The exceptionally beautiful and spacious urban situation in the center of the Munich Art District, based on Leo von Klenze's mid-19th-century masterplan, had to be repaired and revived by Peter Böhm Architekten, adjusted to changed contemporary requirements.
The extraordinary urban development with the large free square in front of the Old Pinakothek made it possible to close this square with a generous, quiet building in the south, which takes up approximately the proportion of the Old Pinakothek, vis-à-vis in the north, where the new building lies. In accordance with the lateral emphasis of the Old Pinakothek with its space-limiting risalits and avenue, is the entrance to the University of Film and Television located in the east of the new building and in the west the entrance to the State Museum of Egyptian Art, which is buried like an archaeological excavation underneath the green forecourt.
The public is invited to use the numerous facilities and events like the library, movie screenings, lectures and festivals by the Foyer of the University- a large opening in the stone pedestal of the building. The public space continues inside the building, where it is surrounded by cinemas, seminar rooms, the cafeteria and a library. In contrast to the extroverted foyer, the studios are located in the protected concrete base to ensure a concentrated and protected work. In the glass upper floors, smaller offices and office-like uses are accommodated.
"In the museum, my aim was to create a place for the precious exhibits, in which the atmosphere of ancient temple complexes, from which they are largely derived, is translated into a modern architectural language." — Peter Böhm
The large walls of the pedestal are executed in a light, slightly ocher-colored concrete, while the wall of the Egyptian Museum is kept in a darker, red granite-like shade - a coloring game which is found in the Old Pinakothek (with the addition of Döllgast).
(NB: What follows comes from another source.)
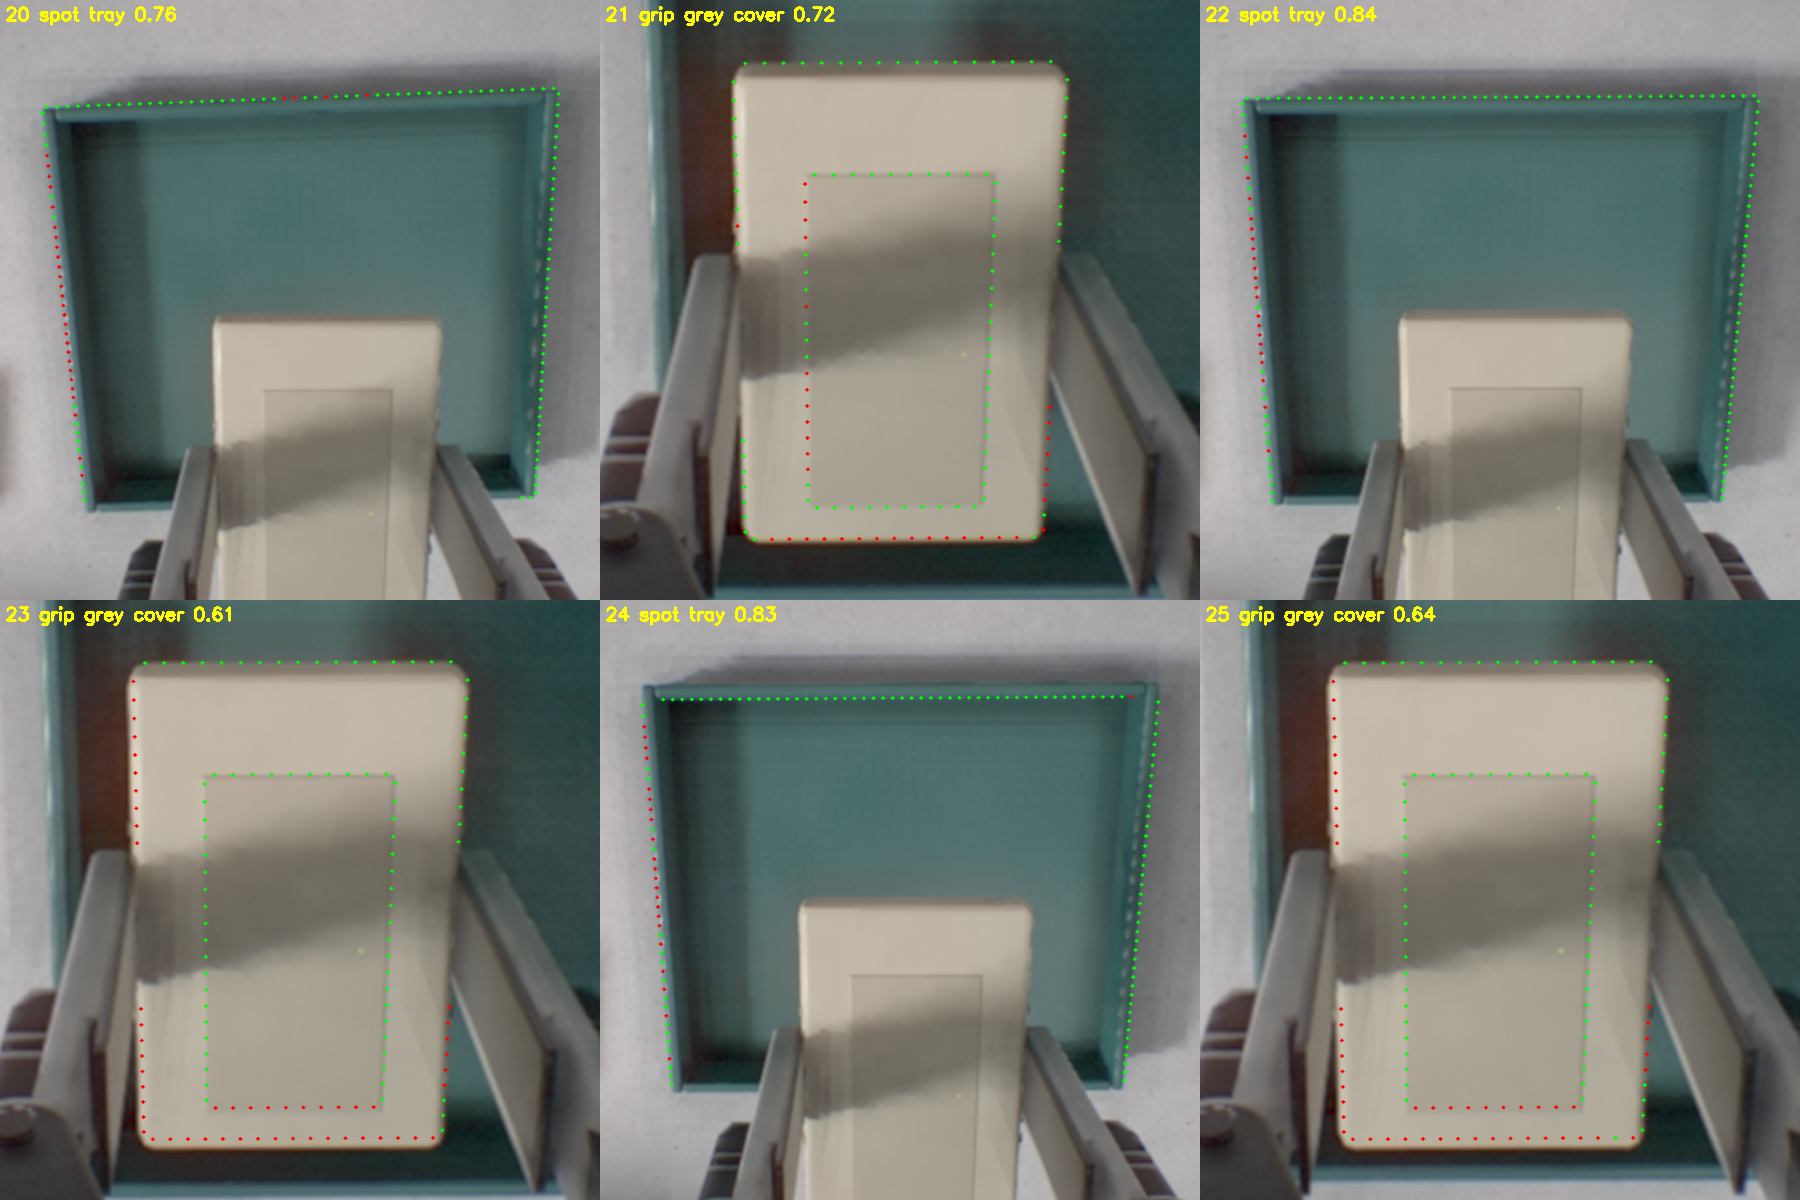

The double skin of the glass body of the upper floors is a chirping, flickering band with the light play of rotatable glass discs and sun protection lamellae in varying positions. The entrance to the Egyptian Museum, which is marked by a large wall slab, is reached via a separate forecourt, which is designed as a flat inclined ramp. The museum is based in the underground and its rooms are grouped around atrium, which is cut into the lawn area and is also used for exhibition purposes.